Chapter 7


ナスカへ≪Part.4≫        

  トラブルあれども

めでたしめでたし


地上に降りてもまださっき見た地上絵と線の映像が頭の中を占めていました。
なんとなくボーッとしたまま搭乗のときと逆のコースで空港の出入口に立つと、そこで一気に現実の世界に引き戻されます。

みやげ物売りの男女5〜6人が私たちをいっせいに取り巻いて離れません。

そして口々に自分のみやげを買えと迫ってきます。

ネックレス、はがき、ミニチュアのやきものetc.etc.…。

リマの民芸品市場でも売っているものばかりですが、せっかく地上絵飛行を体験したところだから何か記念に〜とTシャツに目をやるとそのとたん、3〜4人ほどの男がわれ先に「これがいい!」「こっちはどうだ!」とそれぞれのTシャツを広げて見せながらつきまとってうるさいのなんのといったらありません。

一枚で十分なのですが値段はわずか10ソーレスというし1人だけから買うのはいかにも可哀想と2人から1枚ずつ買うことにします。
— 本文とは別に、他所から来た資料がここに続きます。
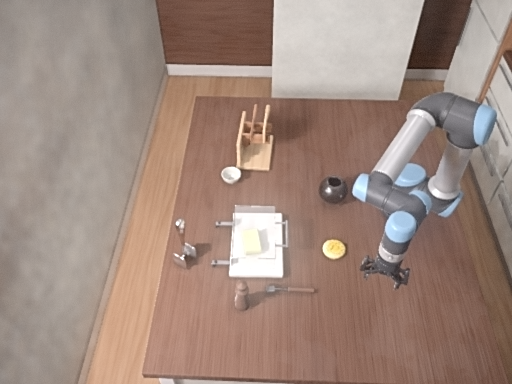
グリーンと青系のを一枚づつ選びお金を払おうとポケットをさぐると20ドル札しか見つかりません。

2人のうちのどちらかが両替するだろうと差し出すと2人とも持っていない。

2人はあわてて周囲のみやげ物売りに聞いて回りますがだれも両替できるのがいない様子です。

「あっちで替えてくるからちょっと待ってくれ」と1人が言い、走って行きますが結局20ドル札を持ったまま帰ってきます。
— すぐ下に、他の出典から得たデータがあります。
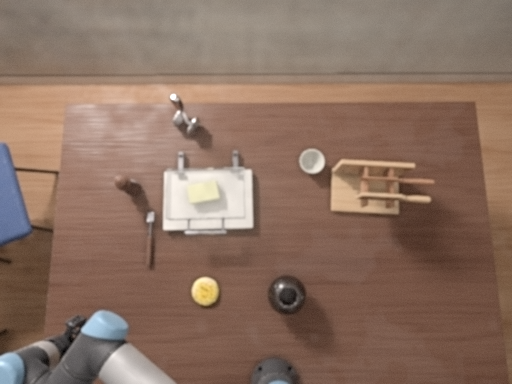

いつまでも待つわけにはいかないので仕方なくあきらめてホテルに戻ります。

Tシャツを売りそこなった2人の目ががなんともうらめしそうに去って行く私を追いかけていました。

こちらとしては(まだ明日もナスカにいるのだし別にいま買わなくても…。それにそんなに売りたいんなら両替えぐらい用意しておけよ!)です。
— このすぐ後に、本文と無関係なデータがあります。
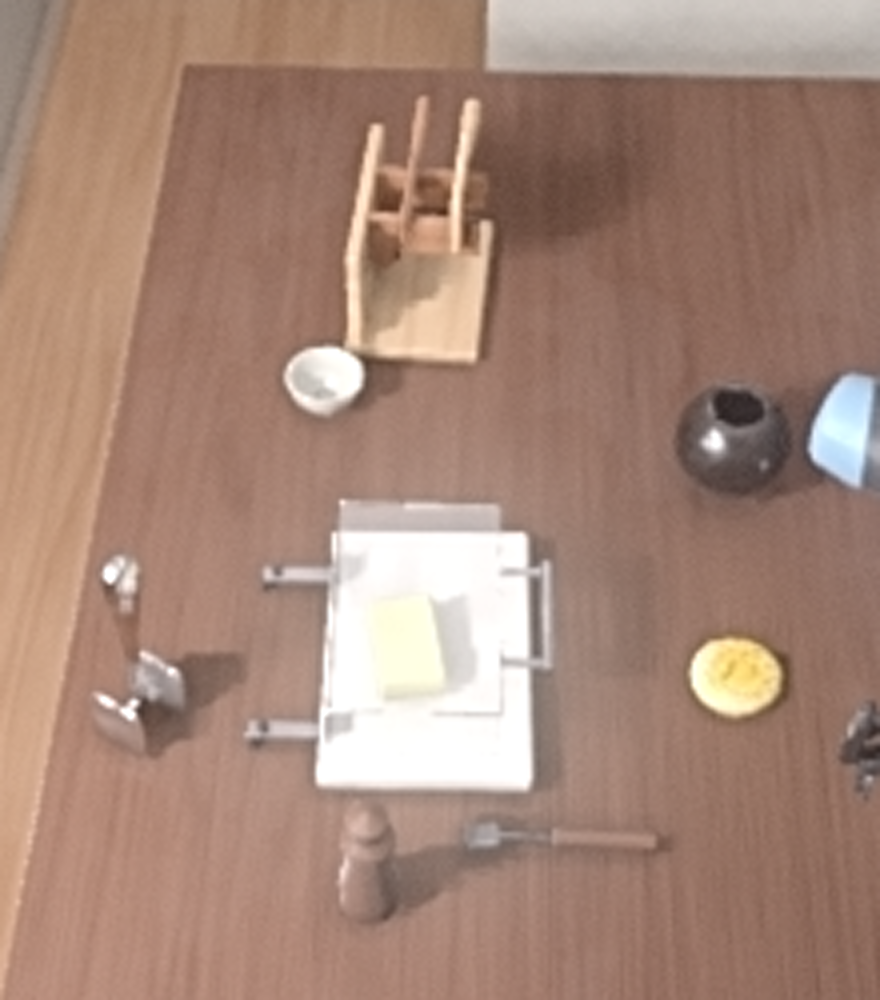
ホテルのフロントでオーナーと片言でフライトの話をしていると、さっきからなにやら言いながらずっと私についてきている若い女性がオーナーに何事か訴えています。

若い女性といえば聞こえはいいですがちょっと太目の、この辺のいなかで普通に見かけるセニョリータです。

あまりいい身なりとはいえない、どちらかといえば少女に近い…。

(どうせみやげ物売りの1人だろう、それにしてはしつこいな)ぐらいで無視していたのですが。

するとオーナーが私に向かって「この子に金を払ってやってくれ」と言います。

あわてて“Porque?”(どうして?)と尋ねると、なんと「空港使用料」だったのです。

(そういえばみやげ物売りにしてはなにも持っていなくて、メモか綴りのようなものをかざしてさかんになにか言ってたな)と気がついて小銭の5ソーレスを払います。

それにしてもみやげ物売りにまぎれて、身なりもおんなじでいっしょにわいわい言われたら判別などつきません。

考えてみればいかに「超小型機の駐機場」とはいえ「飛行場」には違いないので空港使用料が要るのは当たり前。

私もうっかりはしていましたが、リマでホテルとフライトの代金を払うとき「すべての料金が含まれている」と説明されていたのですっかり忘れていました。

あとで案内書を見ると普通は「空港使用料込み」と書いてあるし〜。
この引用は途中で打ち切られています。